Tim Weiner, New York Times reporter and author of Legacy of Ashes: The History of the CIA (I’ve read the book; it’s first rate), has a long, absorbing article about the former Defense Secretary’s career, which is also a mini-history of U.S. foreign policy at the height of the Cold War.
McNamara is a complex, contradictory character, fascinating to read about. He was widely reviled, both on the left and on the right, for the public regrets he expressed about the Vietnam War long after it was over, and for saying that the U.S. firebombings of German and Japanese cities, and the nuclear bombings of Hiroshima and Nagasaki, during World War II (he played a side role in the Japanese firebombings) would have been considered war crimes (and officials like himself would have been tried as war criminals) had we lost that war.
It’s hard to know what to make of McNamara. He fiercely and uncompromisingly supported the war for many years, and he was directly responsible for decisions that cost the lives of tens of thousands of Americans, and millions of Vietnamese — all ultimately in service to a war that could not be won. Yet, it’s also true that his regrets about the war haunted him for the rest of his life — to the point where, late in life, people who knew him described him as a broken figure:
The war became his personal nightmare. Nothing he did, none of the tools at his command — the power of American weapons, the forces of technology and logic, or the strength of American soldiers — could stop the armies of North Vietnam. He concluded well before leaving the Pentagon that the war was futile, but he did not share that insight with the public until late in life.
In 1995, he took a stand against his own conduct of the war, confessing in a memoir that it was “wrong, terribly wrong.” In return, he faced a firestorm of scorn.
“Mr.
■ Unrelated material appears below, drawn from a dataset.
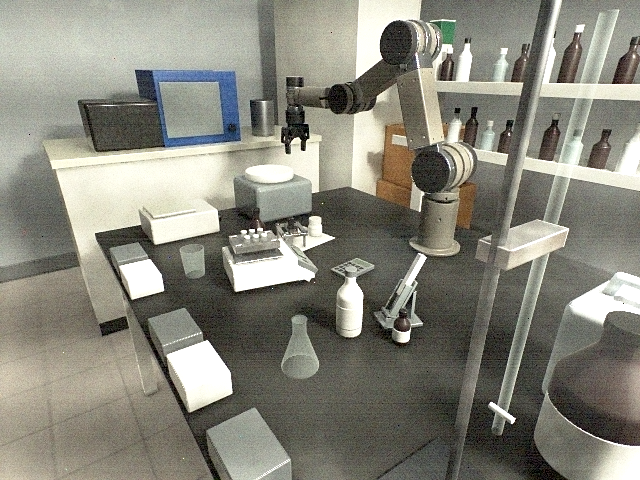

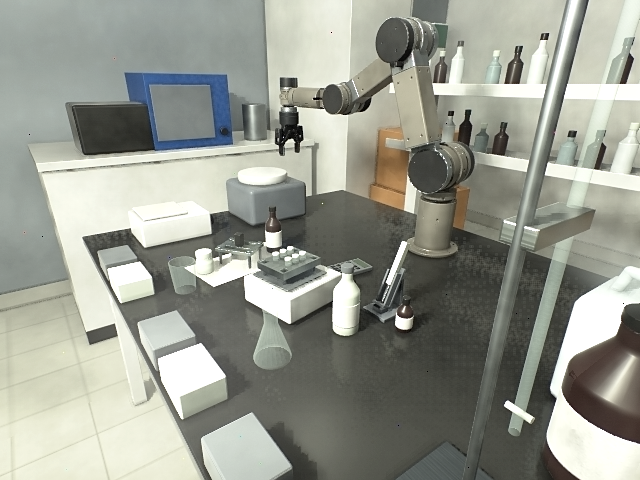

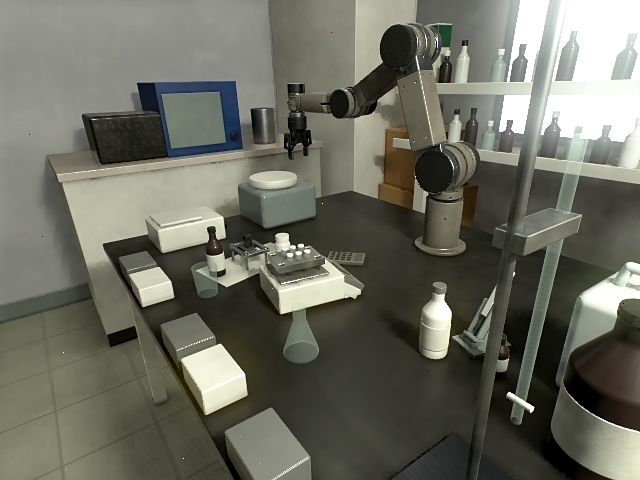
McNamara must not escape the lasting moral condemnation of his countrymen,” The New York Times said in a widely discussed editorial, written by the page’s editor at the time, Howell Raines. “Surely he must in every quiet and prosperous moment hear the ceaseless whispers of those poor boys in the infantry, dying in the tall grass, platoon by platoon, for no purpose. What he took from them cannot be repaid by prime-time apology and stale tears, three decades late.”
By then he wore the expression of a haunted man. He could be seen in the streets of Washington — stooped, his shirttail flapping in the wind — walking to and from his office a few blocks from the White House, wearing frayed running shoes and a thousand-yard stare.
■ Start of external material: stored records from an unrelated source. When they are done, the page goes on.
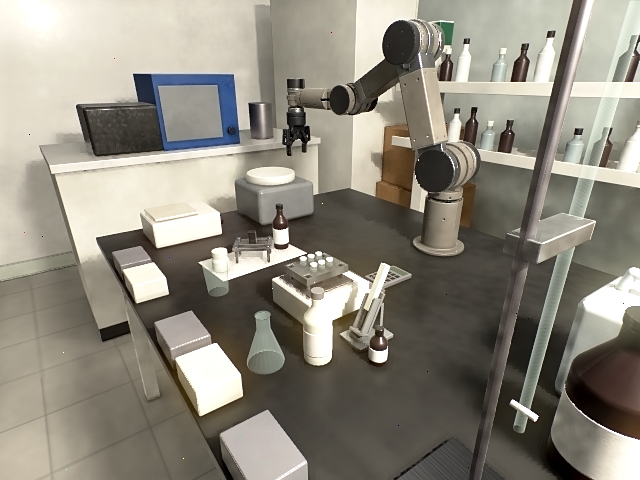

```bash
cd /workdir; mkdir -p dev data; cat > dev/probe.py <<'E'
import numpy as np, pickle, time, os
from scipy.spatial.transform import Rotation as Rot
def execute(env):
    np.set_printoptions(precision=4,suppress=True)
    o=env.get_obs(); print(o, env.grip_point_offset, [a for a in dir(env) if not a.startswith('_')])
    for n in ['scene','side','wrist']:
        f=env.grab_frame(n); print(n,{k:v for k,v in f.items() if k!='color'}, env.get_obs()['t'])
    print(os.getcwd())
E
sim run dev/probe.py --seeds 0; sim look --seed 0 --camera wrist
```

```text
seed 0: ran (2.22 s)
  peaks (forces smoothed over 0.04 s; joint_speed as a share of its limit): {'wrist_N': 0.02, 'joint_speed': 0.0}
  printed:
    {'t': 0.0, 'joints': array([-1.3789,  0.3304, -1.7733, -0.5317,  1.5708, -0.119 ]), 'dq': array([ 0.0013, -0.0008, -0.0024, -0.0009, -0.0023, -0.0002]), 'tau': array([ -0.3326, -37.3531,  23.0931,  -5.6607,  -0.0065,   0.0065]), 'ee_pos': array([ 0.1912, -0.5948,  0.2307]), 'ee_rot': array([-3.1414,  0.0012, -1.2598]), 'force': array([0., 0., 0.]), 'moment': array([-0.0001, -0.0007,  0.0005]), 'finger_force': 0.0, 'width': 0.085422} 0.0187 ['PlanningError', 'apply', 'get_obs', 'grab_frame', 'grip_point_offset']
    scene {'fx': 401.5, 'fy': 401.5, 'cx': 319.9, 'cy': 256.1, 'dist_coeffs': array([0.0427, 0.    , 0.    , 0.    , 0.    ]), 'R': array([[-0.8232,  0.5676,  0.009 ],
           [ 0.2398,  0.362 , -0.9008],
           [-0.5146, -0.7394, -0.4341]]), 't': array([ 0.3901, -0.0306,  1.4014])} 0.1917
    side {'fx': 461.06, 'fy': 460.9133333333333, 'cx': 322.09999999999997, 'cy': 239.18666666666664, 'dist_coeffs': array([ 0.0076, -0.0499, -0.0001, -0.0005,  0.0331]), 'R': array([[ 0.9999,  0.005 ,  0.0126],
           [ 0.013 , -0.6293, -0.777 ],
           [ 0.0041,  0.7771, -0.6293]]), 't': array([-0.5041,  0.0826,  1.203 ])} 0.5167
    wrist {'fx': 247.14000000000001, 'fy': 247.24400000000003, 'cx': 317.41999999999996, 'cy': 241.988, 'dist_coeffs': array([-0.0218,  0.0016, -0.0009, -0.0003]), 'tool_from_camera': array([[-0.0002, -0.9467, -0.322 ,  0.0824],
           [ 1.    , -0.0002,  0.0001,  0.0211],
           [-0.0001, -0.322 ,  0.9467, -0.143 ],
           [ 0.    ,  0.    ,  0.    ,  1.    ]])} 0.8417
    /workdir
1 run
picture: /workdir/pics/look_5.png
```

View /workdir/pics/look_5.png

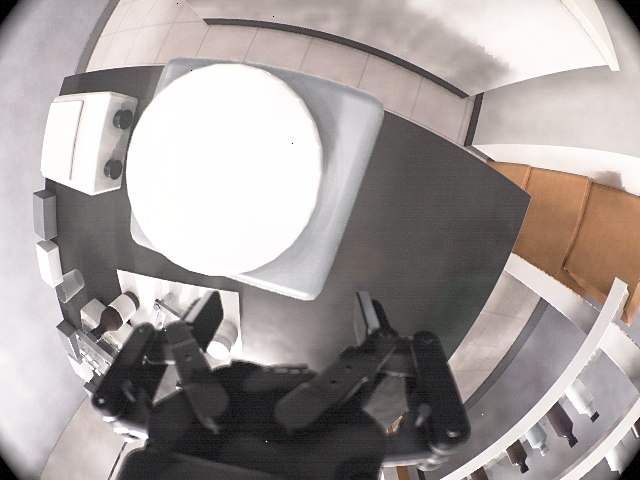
He had spent decades thinking through the lessons of the war. The greatest of these was to know one’s enemy — and to “empathize with him,” as Mr. McNamara explained in Errol Morris’s 2003 documentary, “The Fog of War: Eleven Lessons from the Life of Robert S. McNamara.”
“We must try to put ourselves inside their skin and look at us through their eyes,” he said. The American failure in Vietnam, he said, was seeing the enemy through the prism of the cold war, as a domino that would topple the nations of Asia if it fell.
In the film, Mr. McNamara described the American firebombing of Japan’s cities in World War II. He had played a supporting role in those attacks, running statistical analysis for Gen. Curtis E. LeMay of the Army’s Air Forces.
“We burned to death 100,000 Japanese civilians in Tokyo — men, women and children,” Mr. McNamara recalled; some 900,000 Japanese civilians died in all. “LeMay said, ‘If we’d lost the war, we’d all have been prosecuted as war criminals.’ And I think he’s right. He — and I’d say I — were behaving as war criminals.”
“What makes it immoral if you lose and not immoral if you win?” he asked. He found the question impossible to answer.
At least he asked the question, though. Many never do. It has to count for something that, having been part of such a profoundly immoral and ill-advised venture, Robert McNamara at least had the capacity to — deeply and painfully — regret.